July 19, Fred was sent to La Havre, France and as part of the 962nd Engineer Maintenance Company went on leave.
July 23 – 25, 1945, Fred was sent to Antwerp, Belgium to deliver vehicles and took two days leave. He later shared stories with his family about women kissing him in the street there.
On September 13, 1945, Fred was honorably discharged at Indiantown Gap, Pennsylvania.
Fredrick Mauk made a total of $9948.33 for his service to his country, serving overseas 2 years and 5 months (not including basic training which was four months). As reported on disability papers, he lists work done in service as a B.A.R. man (Browning Automatic Rifle weighed 60 pounds) – machine gunner, mortar, Jeep driver and truck driver.
Fredrick Mauk received the Purple Heart for the injury while in Sicily. He also received the Combat Infantry Badge – the at-a-boy given to infantrymen only because they were taking such losses. He received the European-African-Middle Eastern Campaign Ribbon, two Presidential Unit Citations, and Good Conduct Ribbons and is eligible for a WWII Victory Medal.

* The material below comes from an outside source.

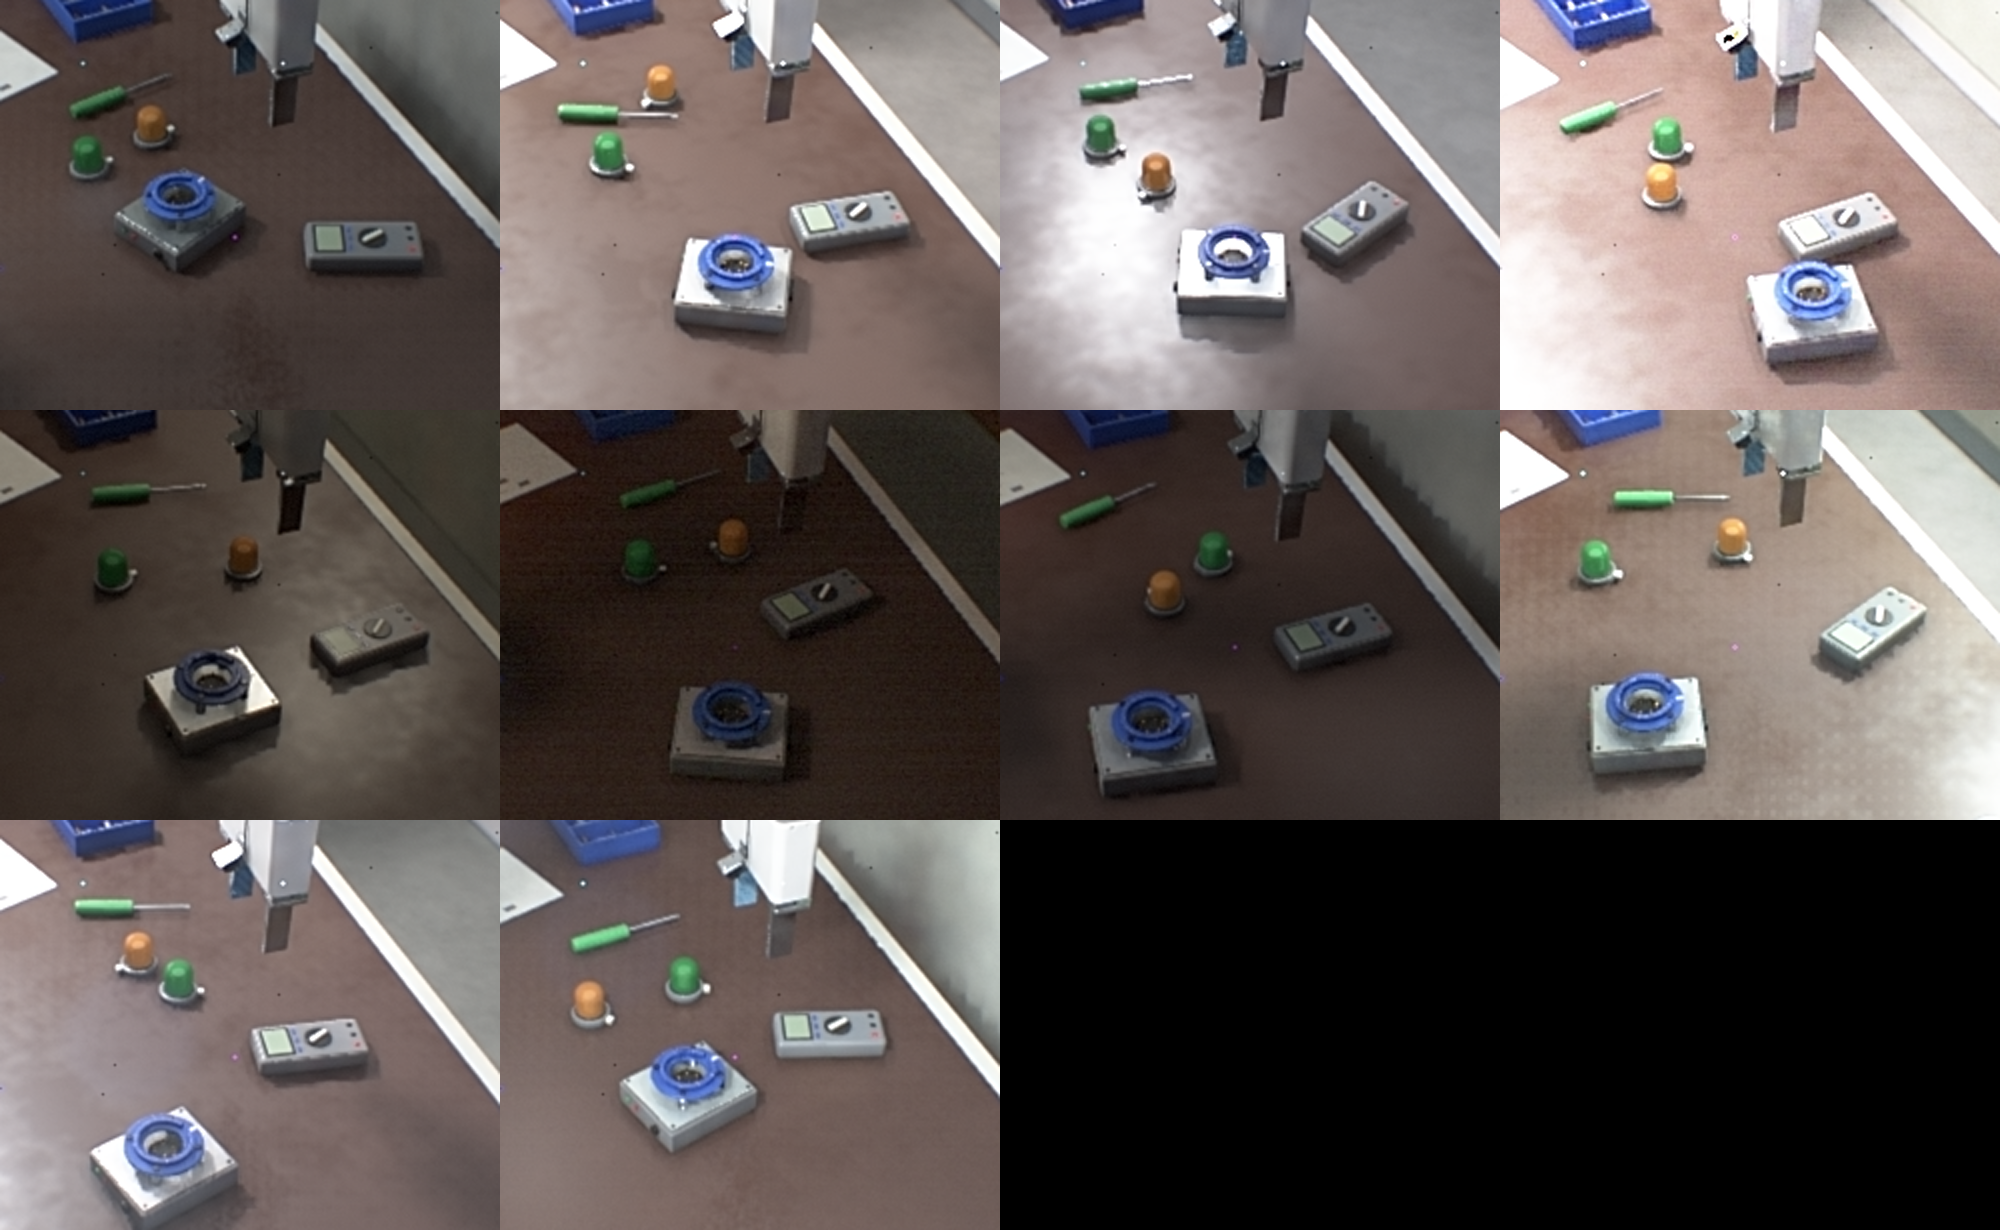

Fred married Mary J. Campbell on December 31, 1955 – a full ten years after he returned home.
They had five children – who all wish they had asked more about his war experience.
Fred died May 21st, 1982, never talking about his experience in the war except for a few stories here and there.
His last resting peace is next to his wife Mary at the Blue Lick Cemetery, Lima, Allen County in Ohio.
His service for our freedom will never be forgotten.